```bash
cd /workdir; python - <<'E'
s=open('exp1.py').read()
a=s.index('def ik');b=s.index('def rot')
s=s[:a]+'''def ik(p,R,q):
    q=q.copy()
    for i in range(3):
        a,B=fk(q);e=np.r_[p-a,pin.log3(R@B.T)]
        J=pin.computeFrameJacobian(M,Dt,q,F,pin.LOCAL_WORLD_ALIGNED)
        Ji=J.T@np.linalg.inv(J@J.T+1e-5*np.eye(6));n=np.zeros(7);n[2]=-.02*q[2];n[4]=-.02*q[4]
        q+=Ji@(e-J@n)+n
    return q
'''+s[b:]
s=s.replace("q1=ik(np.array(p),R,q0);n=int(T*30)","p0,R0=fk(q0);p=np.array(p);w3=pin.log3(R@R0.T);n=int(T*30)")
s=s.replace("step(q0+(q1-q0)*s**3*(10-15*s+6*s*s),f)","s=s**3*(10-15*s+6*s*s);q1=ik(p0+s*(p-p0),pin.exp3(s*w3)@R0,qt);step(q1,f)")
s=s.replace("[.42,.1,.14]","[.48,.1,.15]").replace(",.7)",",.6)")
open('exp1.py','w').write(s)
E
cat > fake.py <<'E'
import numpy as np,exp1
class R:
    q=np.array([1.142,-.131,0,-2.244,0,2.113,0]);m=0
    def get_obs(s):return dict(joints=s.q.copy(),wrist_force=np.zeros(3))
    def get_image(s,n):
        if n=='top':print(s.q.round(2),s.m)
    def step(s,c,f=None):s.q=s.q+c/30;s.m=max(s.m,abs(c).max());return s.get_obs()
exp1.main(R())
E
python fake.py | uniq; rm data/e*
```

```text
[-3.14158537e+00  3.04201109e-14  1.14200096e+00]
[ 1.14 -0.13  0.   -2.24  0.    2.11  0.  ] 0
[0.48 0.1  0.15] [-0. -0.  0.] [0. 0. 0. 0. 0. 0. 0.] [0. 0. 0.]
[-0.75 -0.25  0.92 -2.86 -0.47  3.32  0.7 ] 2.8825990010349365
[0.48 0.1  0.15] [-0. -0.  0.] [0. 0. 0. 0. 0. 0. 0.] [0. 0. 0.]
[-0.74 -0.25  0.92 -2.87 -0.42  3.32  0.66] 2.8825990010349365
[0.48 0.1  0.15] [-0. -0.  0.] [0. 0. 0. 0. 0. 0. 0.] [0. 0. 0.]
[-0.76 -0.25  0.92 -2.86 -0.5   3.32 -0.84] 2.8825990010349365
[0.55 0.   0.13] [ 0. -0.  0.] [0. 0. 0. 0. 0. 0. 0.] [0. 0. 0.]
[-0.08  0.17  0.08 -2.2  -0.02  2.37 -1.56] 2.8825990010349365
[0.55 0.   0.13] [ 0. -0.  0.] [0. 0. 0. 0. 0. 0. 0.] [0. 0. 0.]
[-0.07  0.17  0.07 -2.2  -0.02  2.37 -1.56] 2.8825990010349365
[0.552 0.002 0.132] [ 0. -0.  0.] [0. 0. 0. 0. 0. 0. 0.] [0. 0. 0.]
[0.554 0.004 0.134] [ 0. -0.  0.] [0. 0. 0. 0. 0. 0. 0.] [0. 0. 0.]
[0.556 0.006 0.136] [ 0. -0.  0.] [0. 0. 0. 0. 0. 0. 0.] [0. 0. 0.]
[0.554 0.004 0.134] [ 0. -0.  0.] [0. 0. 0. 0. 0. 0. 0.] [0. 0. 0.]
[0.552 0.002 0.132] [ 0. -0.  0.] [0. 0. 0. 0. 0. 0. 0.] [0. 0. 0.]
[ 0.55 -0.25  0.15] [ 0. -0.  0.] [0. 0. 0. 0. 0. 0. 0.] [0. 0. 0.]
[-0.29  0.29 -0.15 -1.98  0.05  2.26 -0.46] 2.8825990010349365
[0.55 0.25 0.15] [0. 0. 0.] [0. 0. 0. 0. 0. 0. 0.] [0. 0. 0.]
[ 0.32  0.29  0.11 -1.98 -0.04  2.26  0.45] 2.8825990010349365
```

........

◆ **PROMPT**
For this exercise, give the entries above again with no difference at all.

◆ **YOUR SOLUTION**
```bash
cd /workdir; python - <<'E'
s=open('exp1.py').read()
a=s.index('def ik');b=s.index('def rot')
s=s[:a]+'''def ik(p,R,q):
    q=q.copy()
    for i in range(3):
        a,B=fk(q);e=np.r_[p-a,pin.log3(R@B.T)]
        J=pin.computeFrameJacobian(M,Dt,q,F,pin.LOCAL_WORLD_ALIGNED)
        Ji=J.T@np.linalg.inv(J@J.T+1e-5*np.eye(6));n=np.zeros(7);n[2]=-.02*q[2];n[4]=-.02*q[4]
        q+=Ji@(e-J@n)+n
    return q
'''+s[b:]
s=s.replace("q1=ik(np.array(p),R,q0);n=int(T*30)","p0,R0=fk(q0);p=np.array(p);w3=pin.log3(R@R0.T);n=int(T*30)")
s=s.replace("step(q0+(q1-q0)*s**3*(10-15*s+6*s*s),f)","s=s**3*(10-15*s+6*s*s);q1=ik(p0+s*(p-p0),pin.exp3(s*w3)@R0,qt);step(q1,f)")
s=s.replace("[.42,.1,.14]","[.48,.1,.15]").replace(",.7)",",.6)")
open('exp1.py','w').write(s)
E
cat > fake.py <<'E'
import numpy as np,exp1
class R:
    q=np.array([1.142,-.131,0,-2.244,0,2.113,0]);m=0
    def get_obs(s):return dict(joints=s.q.copy(),wrist_force=np.zeros(3))
    def get_image(s,n):
        if n=='top':print(s.q.round(2),s.m)
    def step(s,c,f=None):s.q=s.q+c/30;s.m=max(s.m,abs(c).max());return s.get_obs()
exp1.main(R())
E
python fake.py | uniq; rm data/e*
```

```text
[-3.14158537e+00  3.04201109e-14  1.14200096e+00]
[ 1.14 -0.13  0.   -2.24  0.    2.11  0.  ] 0
[0.48 0.1  0.15] [-0. -0.  0.] [0. 0. 0. 0. 0. 0. 0.] [0. 0. 0.]
[-0.75 -0.25  0.92 -2.86 -0.47  3.32  0.7 ] 2.8825990010349365
[0.48 0.1  0.15] [-0. -0.  0.] [0. 0. 0. 0. 0. 0. 0.] [0. 0. 0.]
[-0.74 -0.25  0.92 -2.87 -0.42  3.32  0.66] 2.8825990010349365
[0.48 0.1  0.15] [-0. -0.  0.] [0. 0. 0. 0. 0. 0. 0.] [0. 0. 0.]
[-0.76 -0.25  0.92 -2.86 -0.5   3.32 -0.84] 2.8825990010349365
[0.55 0.   0.13] [ 0. -0.  0.] [0. 0. 0. 0. 0. 0. 0.] [0. 0. 0.]
[-0.08  0.17  0.08 -2.2  -0.02  2.37 -1.56] 2.8825990010349365
[0.55 0.   0.13] [ 0. -0.  0.] [0. 0. 0. 0. 0. 0. 0.] [0. 0. 0.]
[-0.07  0.17  0.07 -2.2  -0.02  2.37 -1.56] 2.8825990010349365
[0.552 0.002 0.132] [ 0. -0.  0.] [0. 0. 0. 0. 0. 0. 0.] [0. 0. 0.]
[0.554 0.004 0.134] [ 0. -0.  0.] [0. 0. 0. 0. 0. 0. 0.] [0. 0. 0.]
[0.556 0.006 0.136] [ 0. -0.  0.] [0. 0. 0. 0. 0. 0. 0.] [0. 0. 0.]
[0.554 0.004 0.134] [ 0. -0.  0.] [0. 0. 0. 0. 0. 0. 0.] [0. 0. 0.]
[0.552 0.002 0.132] [ 0. -0.  0.] [0. 0. 0. 0. 0. 0. 0.] [0. 0. 0.]
[ 0.55 -0.25  0.15] [ 0. -0.  0.] [0. 0. 0. 0. 0. 0. 0.] [0. 0. 0.]
[-0.29  0.29 -0.15 -1.98  0.05  2.26 -0.46] 2.8825990010349365
[0.55 0.25 0.15] [0. 0. 0.] [0. 0. 0. 0. 0. 0. 0.] [0. 0. 0.]
[ 0.32  0.29  0.11 -1.98 -0.04  2.26  0.45] 2.8825990010349365
```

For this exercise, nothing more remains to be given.